Сломанные ангелы
Шрифт:
– Но по какой причине вы похоронили найденное, едва началась война?
Вордени недоуменно пожала плечами:
– Чтобы ворота не достались никому. Наверное, теперь это выглядит по-ребячески, а в тот момент мы дико обозлились. Даже не знаю, поймешь ли, насколько это сильное чувство: позволить втоптать в грязь все, с чем так мучился, что сформулировал и выносил в себе. Позволить им выбросить нас на свалку. Нас – людей, случайно оказавшихся по другую сторону в политической дискуссии.
Я тут же вспомнил слушания по Иненину.
– Звучит вполне знакомо.
– Понимаю. – Несколько
– Лучше, чем ничего.
Она состроила гримасу.
– Если бы я хотела служить запасной подстилкой у какого-нибудь политически удобного мудака, не стоящего половины моих знаний и опыта, то ездила бы на простые раскопки, как все. Настоящая причина, почему я оказалась здесь, состоит в том, что если быть, то быть первой. Я хотела копать то, что считала нужным. Чтобы доказать свою правоту в некоторых принципиальных вопросах.
– А другие – они верили, как и ты?
– Да – в итоге. А сначала подписали контракт, потому что искали работу и в тот момент никто больше не вербовал скрэчеров. Пара лет, прожитых на обочине – и человек меняется. Обретаешь энергию, чувствуешь злые импульсы.
Я согласно кивнул.
– Возможно ли, что двоих из них мы нашли в сети?
Она смотрела в сторону.
– Вполне возможно.
– Сколько их было? Тех, кто мог вернуться, чтобы открыть ворота.
– Я не знаю. Человек шесть обладали квалификацией, а два или три в принципе могли это сделать. Арибово. Возможно, Венг. Течакриенграй. Они были способнее остальных. Но открыть ворота самостоятельно? Или даже вместе, даже имея наши записи…
Таня покачала головой:
– Ковач, не знаю. Как сказать… в другое время, с другой командой… Кто знает, как эти люди работали бы при совершенно иных обстоятельствах? Ковач, сейчас я не уверена даже в собственных возможностях.
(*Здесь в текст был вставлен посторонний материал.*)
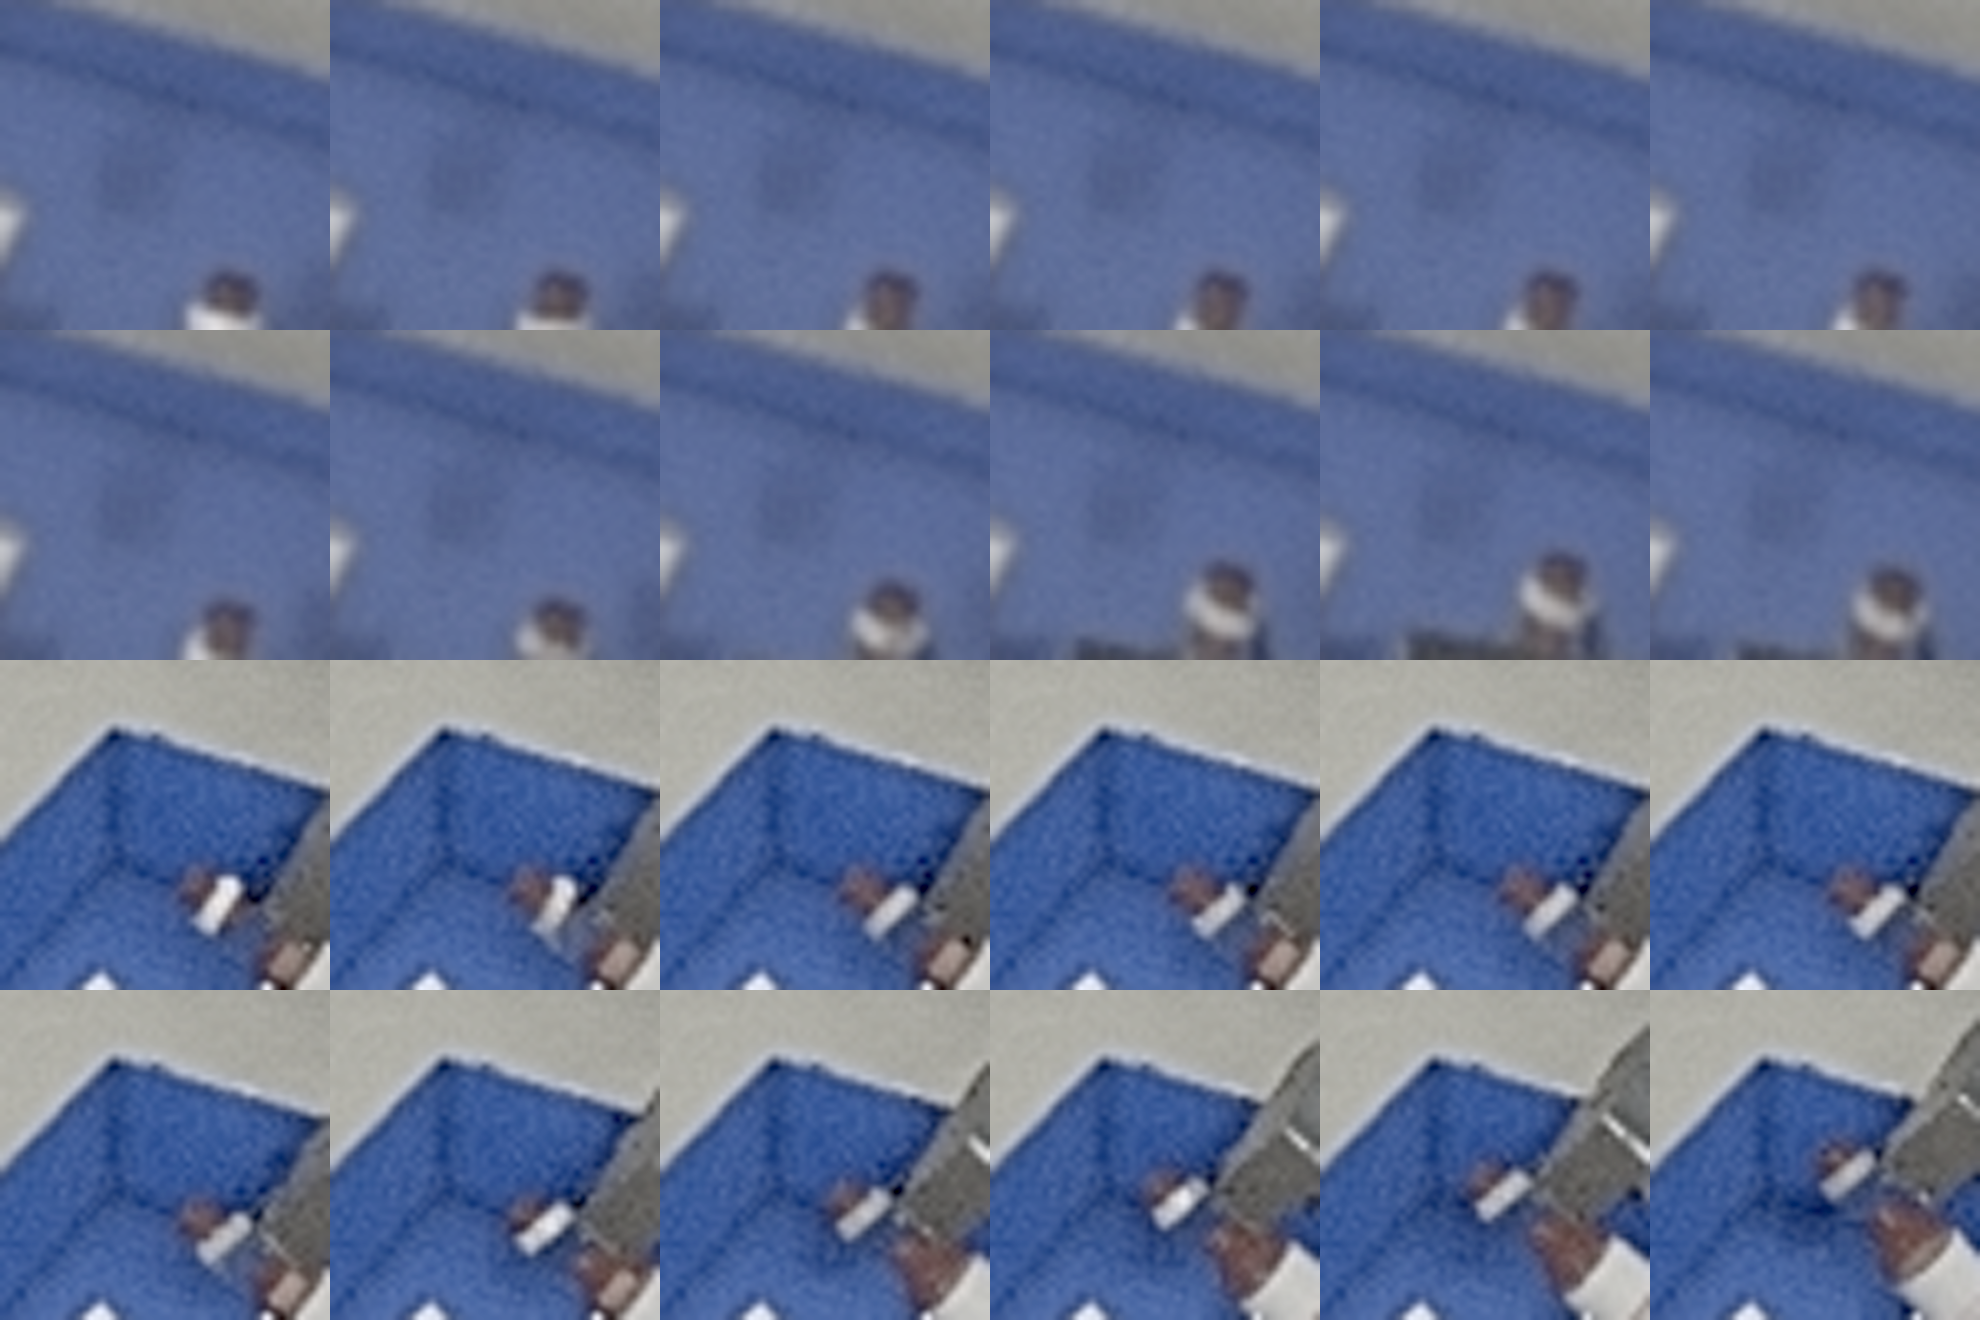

Я тут же совершенно некстати вспомнил, какой она была под водопадом. Внутри что-то больно сжалось. Я с трудом набрел на обрывок незаконченной мысли.
– Хорошо. Но в архивах Гильдии есть сведения о ДНК участников раскопок?
– Да.
– То есть мы можем запросить соответствие с анализами…
– Можем, я точно знаю.
– Однако я не уверен, можно ли получить доступ из нашего лагеря. И, наконец, нужно ли. Мало интереса знать, кто они. Скорее беспокоит – каким образом нашли смерть в этой сети.
Таню слегка передернуло.
– Если эти ребята мои… – Она помолчала. – Ковач, я не хочу знать, кто они. Без такой правды можно жить.
Я подумал, что вполне могу до нее дотронуться. Таня сидела на стуле совсем близко от меня, но казалась полностью ушедшей в себя, многократно завернутой внутрь – как та загадочная конструкция, что нам предстояло открыть. Я продолжал смотреть, решительно не в состоянии выбрать на ее теле точку прикосновения – такого касания, которое не показалось бы ей грубым, слишком сексуальным или просто нелепым.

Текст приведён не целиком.